Het concept van de evenwichtsprijs is handig omdat het aangeeft op welk punt de markt zal stabiliseren.
Vraag- en aanbodanalyse
Een vraag- en aanboddiagram kan voor elke soort obligatie gemaakt worden omdat het rentepercentage en de prijs van een obligatie altijd in een negatieve relatie tot elkaar staan, ongeacht het type obligatie.
Een belangrijke kenmerk van de analyse is dat de vraag en aanbod altijd uitgedrukt worden in termen van voorraad (stocks) van assets, niet in termen van stromen (flows)

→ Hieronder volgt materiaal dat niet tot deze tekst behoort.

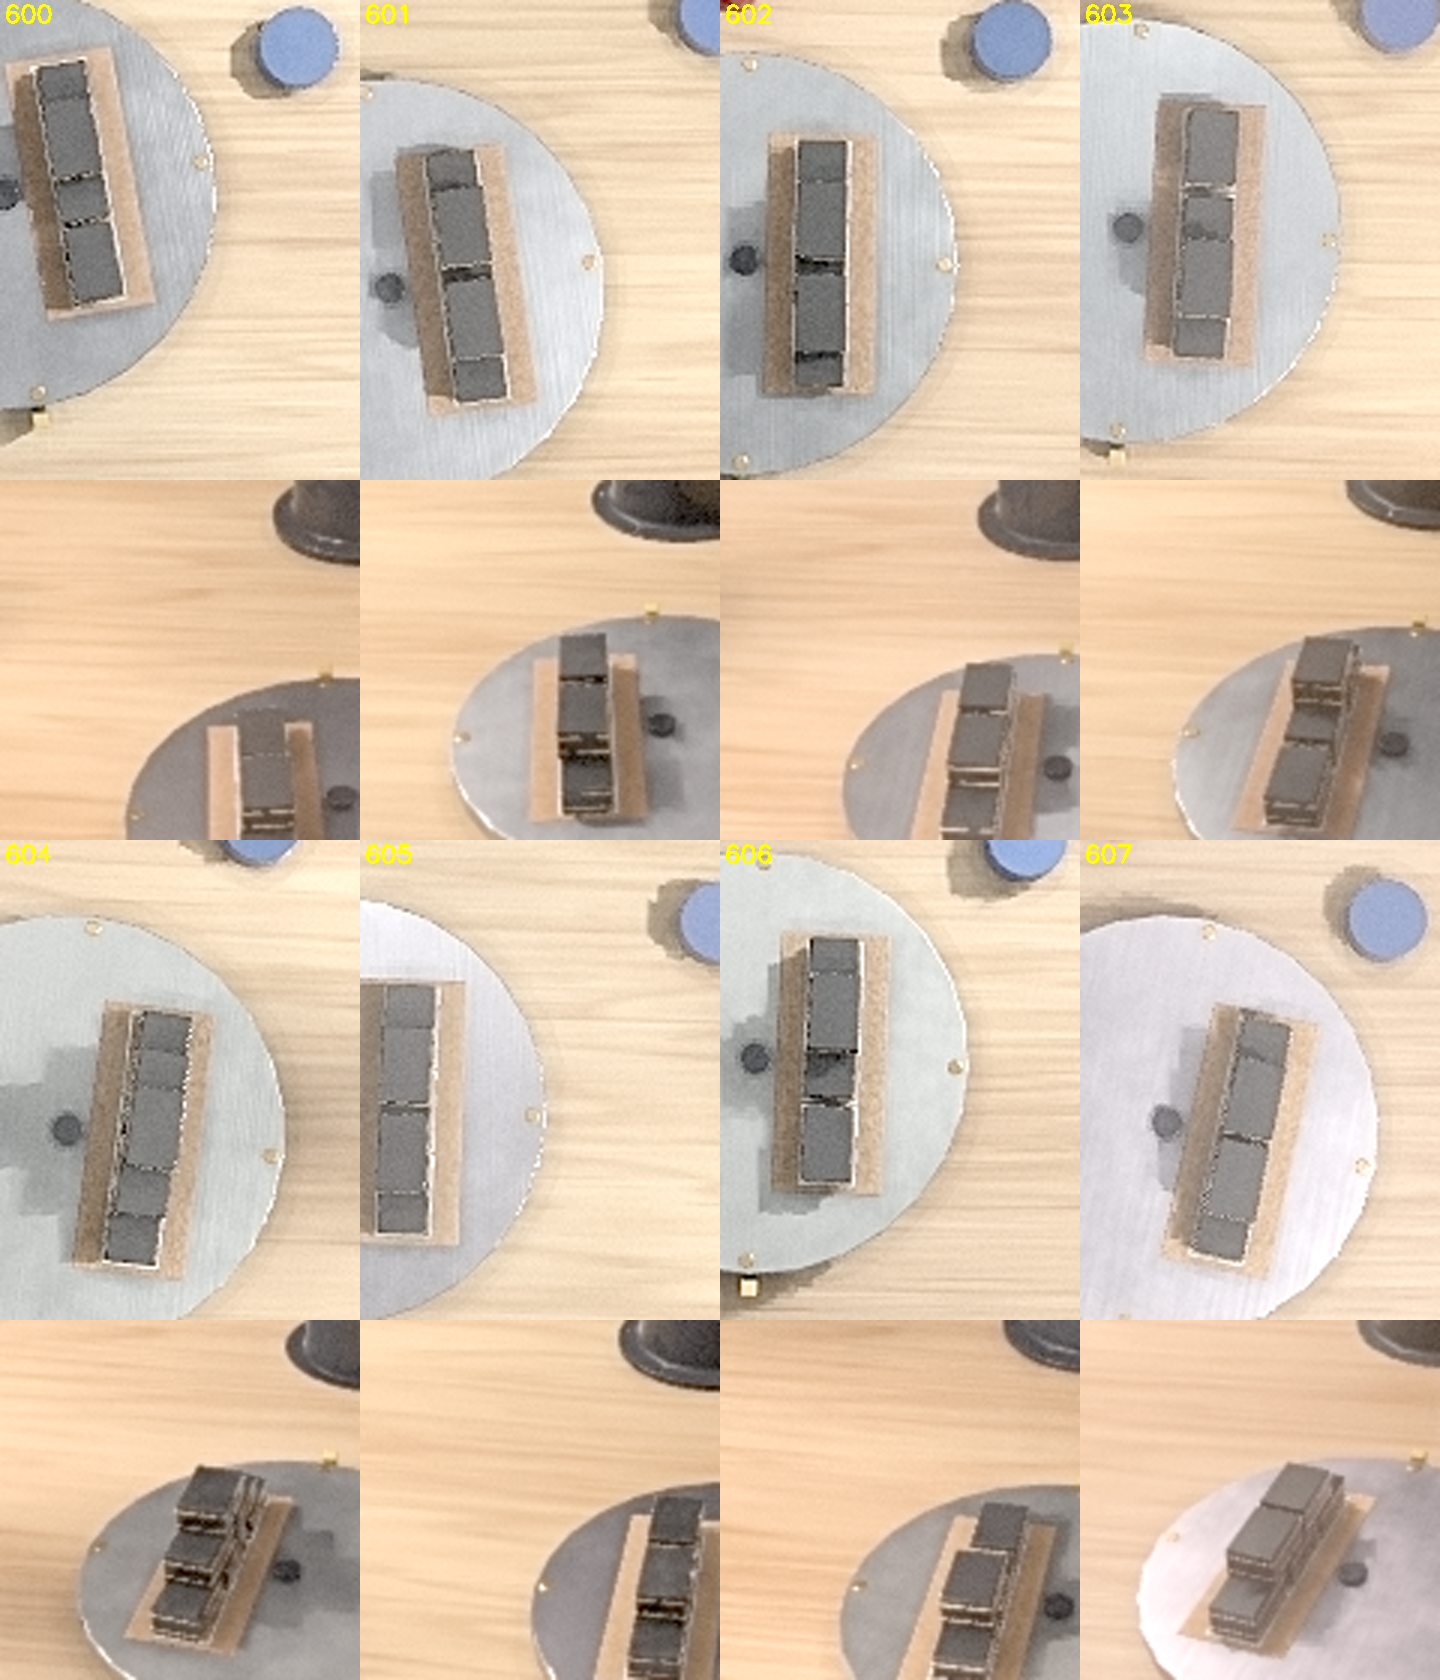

Veranderingen in de evenwichtsrente
Om verwarring te voorkomen is het belangrijk een onderscheid te maken tussen bewegingen langs de aanbod- of vraagcurve en veranderingen in de vraag- en aanbodcurve.
Veranderingen (shifts) in de curve hebben te maken met andere factoren dan de prijs van de obligatie of het rentepercentage. Veranderingen die de vraag naar obligaties doen toenemen of afnemen zijn de volgende:
- Welvaart. Als de economie snel groeit en de welvaart toeneemt zal de vraag naar elke obligatie bij elke obligatieprijs toenemen. Bij een opgaande conjuctuur zal dus de vraagcurve naar rechts verschuiven. Omgekeerd zien we, bijvoorbeeld bij een recessie, dat de vraag naar obligaties daalt en de vraagcurve naar links verschuift. Een andere belangrijk aspect dat van invloed is op de toename van de welvaart is de neiging van het publiek om te sparen. Hoe meer er gespaard wordt, hoe meer welvaart en hoe groter de vraag naar obligaties.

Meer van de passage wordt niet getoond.